The changing role of millet in Late Bronze Age central Germany

February 27, 2024

New interdisciplinary research reveals a shift towards reliance on millet, a drought resistant crop, during the beginning of the Late Bronze Age

In a new study recently published in Scientific Reports, researchers used stable isotope analysis as part of an interdisciplinary approach to unravel the dietary habits of Late Bronze Age (ca. 1300 to 800 BCE) inhabitants in central Germany. Investigating the archaeological sites of Esperstedt and Kuckenburg in Saxony-Anhalt, where inhumation burials offer a unique glimpse into subsistence practices, the study sheds light on the complex interplay of cultural, economic, and environmental factors during a period of many societal transformations.
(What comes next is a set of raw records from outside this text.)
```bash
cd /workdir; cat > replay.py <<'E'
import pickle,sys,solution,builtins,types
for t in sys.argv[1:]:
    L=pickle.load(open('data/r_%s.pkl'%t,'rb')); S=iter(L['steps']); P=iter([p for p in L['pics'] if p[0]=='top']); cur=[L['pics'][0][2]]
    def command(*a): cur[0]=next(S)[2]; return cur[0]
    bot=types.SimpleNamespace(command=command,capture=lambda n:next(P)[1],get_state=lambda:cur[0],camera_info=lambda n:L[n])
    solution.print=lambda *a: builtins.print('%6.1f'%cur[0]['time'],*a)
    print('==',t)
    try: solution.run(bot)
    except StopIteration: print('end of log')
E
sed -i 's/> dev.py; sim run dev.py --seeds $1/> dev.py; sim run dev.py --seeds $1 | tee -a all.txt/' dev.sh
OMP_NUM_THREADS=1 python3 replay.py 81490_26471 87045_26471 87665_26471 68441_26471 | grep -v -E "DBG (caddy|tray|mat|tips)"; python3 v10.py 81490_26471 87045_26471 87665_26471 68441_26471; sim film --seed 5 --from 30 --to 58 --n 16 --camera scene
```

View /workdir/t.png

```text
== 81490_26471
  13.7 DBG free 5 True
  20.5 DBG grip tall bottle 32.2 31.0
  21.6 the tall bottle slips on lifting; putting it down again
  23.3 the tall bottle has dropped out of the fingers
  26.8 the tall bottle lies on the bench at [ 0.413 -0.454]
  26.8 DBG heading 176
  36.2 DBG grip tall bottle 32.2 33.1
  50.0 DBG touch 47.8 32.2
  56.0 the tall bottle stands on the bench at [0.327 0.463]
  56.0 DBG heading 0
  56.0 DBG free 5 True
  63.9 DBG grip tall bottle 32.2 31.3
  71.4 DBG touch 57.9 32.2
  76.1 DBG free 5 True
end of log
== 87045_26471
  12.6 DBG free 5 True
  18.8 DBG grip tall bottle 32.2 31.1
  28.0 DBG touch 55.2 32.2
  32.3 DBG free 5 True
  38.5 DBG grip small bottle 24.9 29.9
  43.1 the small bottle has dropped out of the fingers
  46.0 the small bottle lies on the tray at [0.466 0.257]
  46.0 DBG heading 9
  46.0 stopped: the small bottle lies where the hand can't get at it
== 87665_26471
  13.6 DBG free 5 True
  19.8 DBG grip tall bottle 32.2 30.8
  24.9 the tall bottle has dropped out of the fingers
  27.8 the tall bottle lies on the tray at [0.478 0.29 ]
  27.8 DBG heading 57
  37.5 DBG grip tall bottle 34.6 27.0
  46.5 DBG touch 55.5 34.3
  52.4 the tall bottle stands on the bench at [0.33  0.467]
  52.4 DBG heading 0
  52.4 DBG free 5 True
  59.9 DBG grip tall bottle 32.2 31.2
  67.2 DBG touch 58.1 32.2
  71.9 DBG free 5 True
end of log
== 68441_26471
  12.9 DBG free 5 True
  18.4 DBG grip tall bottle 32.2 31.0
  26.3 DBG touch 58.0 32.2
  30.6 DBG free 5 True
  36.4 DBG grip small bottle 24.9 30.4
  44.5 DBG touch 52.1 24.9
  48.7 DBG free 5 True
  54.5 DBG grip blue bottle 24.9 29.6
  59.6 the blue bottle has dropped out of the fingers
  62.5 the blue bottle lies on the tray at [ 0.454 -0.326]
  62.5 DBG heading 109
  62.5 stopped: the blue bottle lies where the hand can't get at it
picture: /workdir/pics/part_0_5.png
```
This study employs stable isotope analysis, radiocarbon dating, archaeobotanical analysis, and archaeology to trace shifts in agricultural practices and culinary traditions at a time in which many societal changes were taking place. Notably, the research reveals that Bronze Age residents of the area transitioned from exclusively cultivating and consuming plants like wheat and barley to an agricultural repertoire that included broomcorn millet.

The team identified the dietary changes by examining the stable carbon isotope ratios and stable nitrogen isotope ratios found in bone collagen. These stable isotope values can help to reveal the major components of an individual’s diet, including distinct types of plants. C3 plants like wheat and barley show lower stable carbon isotope values than C4 plants like millet, and by comparing the values over time, the researchers were able to estimate shifts in the population's diet.
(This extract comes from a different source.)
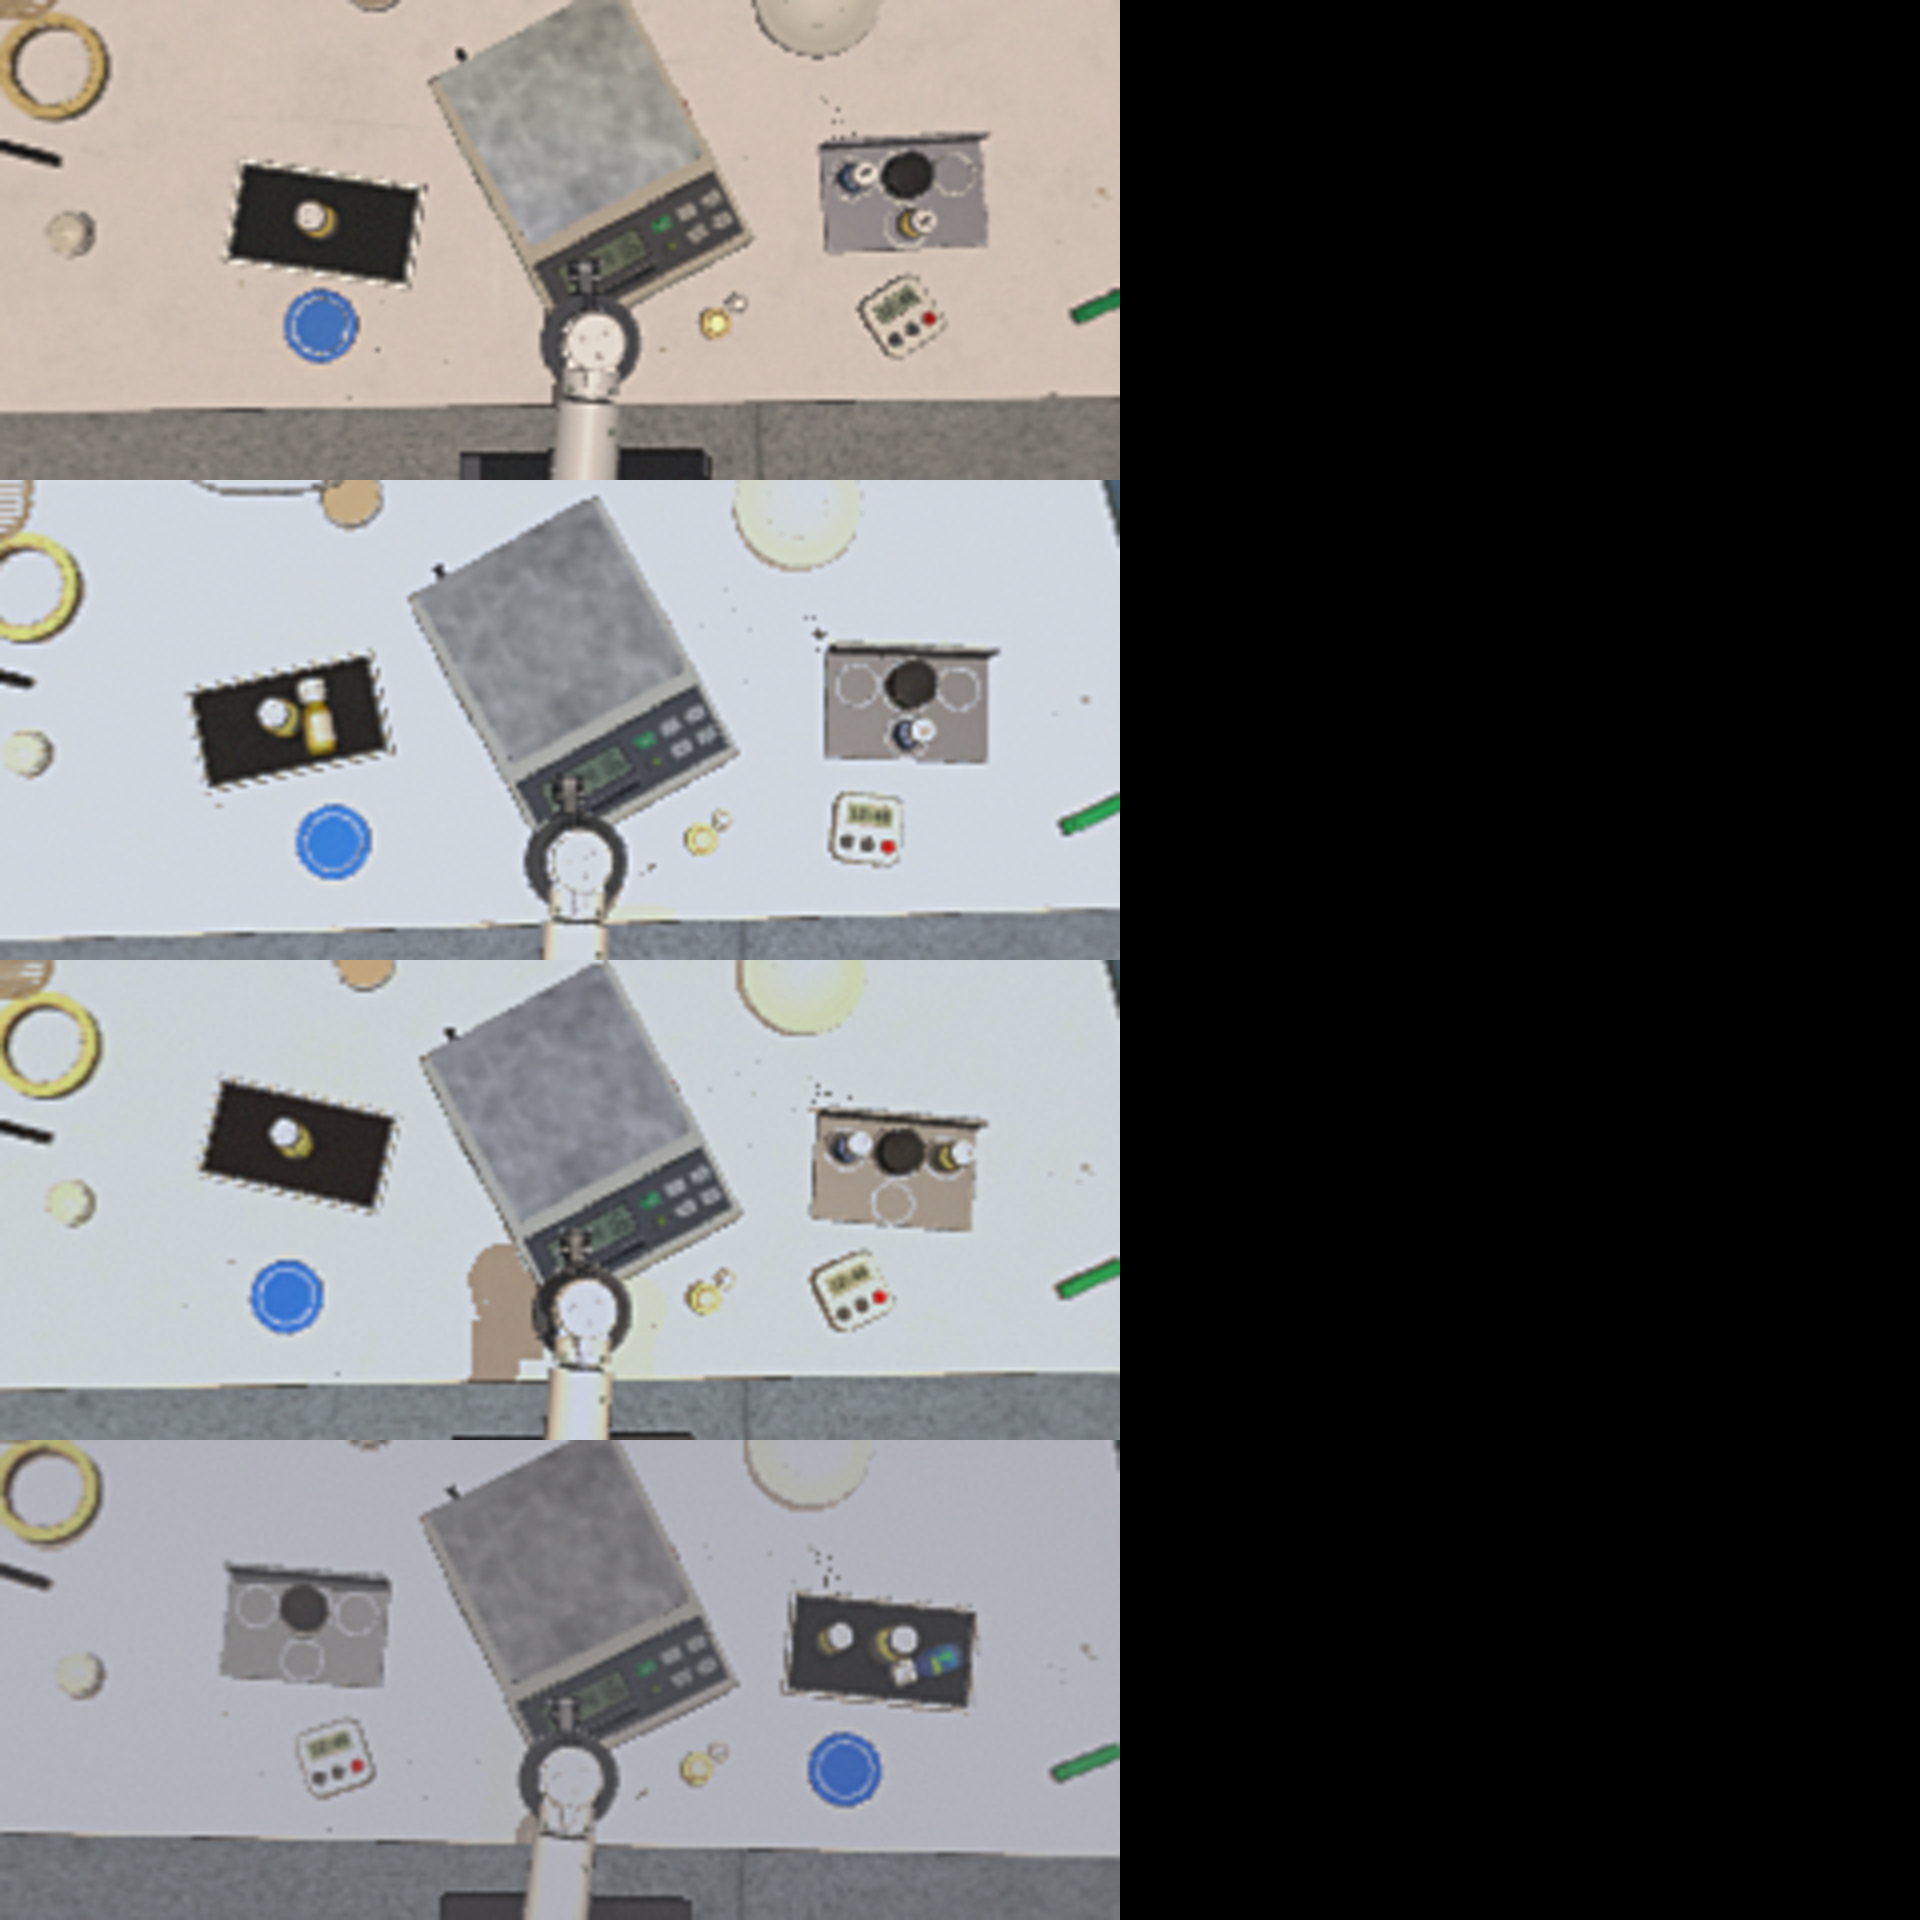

As the researchers explore the adoption, peak, and decline of millet consumption, questions arise regarding the reasons for the adoption (around 1400 BCE) and disappearance of millet consumption (around 1050 BCE). While factors such as trade networks, population growth, and cultural preferences are considered, a pivotal role emerges for climatic changes in the region. The study suggests that increased aridity, indicated by paleoclimatic data in the wider region, may have influenced the economic focus on millet due to its resilience in periods of lower precipitation and higher yields in unfavorable conditions.

This study not only contributes to understanding the past dynamics of millet adoption and abandonment but also resonates with contemporary challenges. The parallels between ancient responses to climatic threats and current cultivation experiments with millet underscore the relevance of past agricultural practices in addressing present-day concerns. As the United Nations declared 2023 as the International Year of Millets, this research serves as a timely and valuable resource for informing present-day actions amid climate change and increasing natural disasters, emphasizing the enduring role of millet as a resilient and adaptive crop.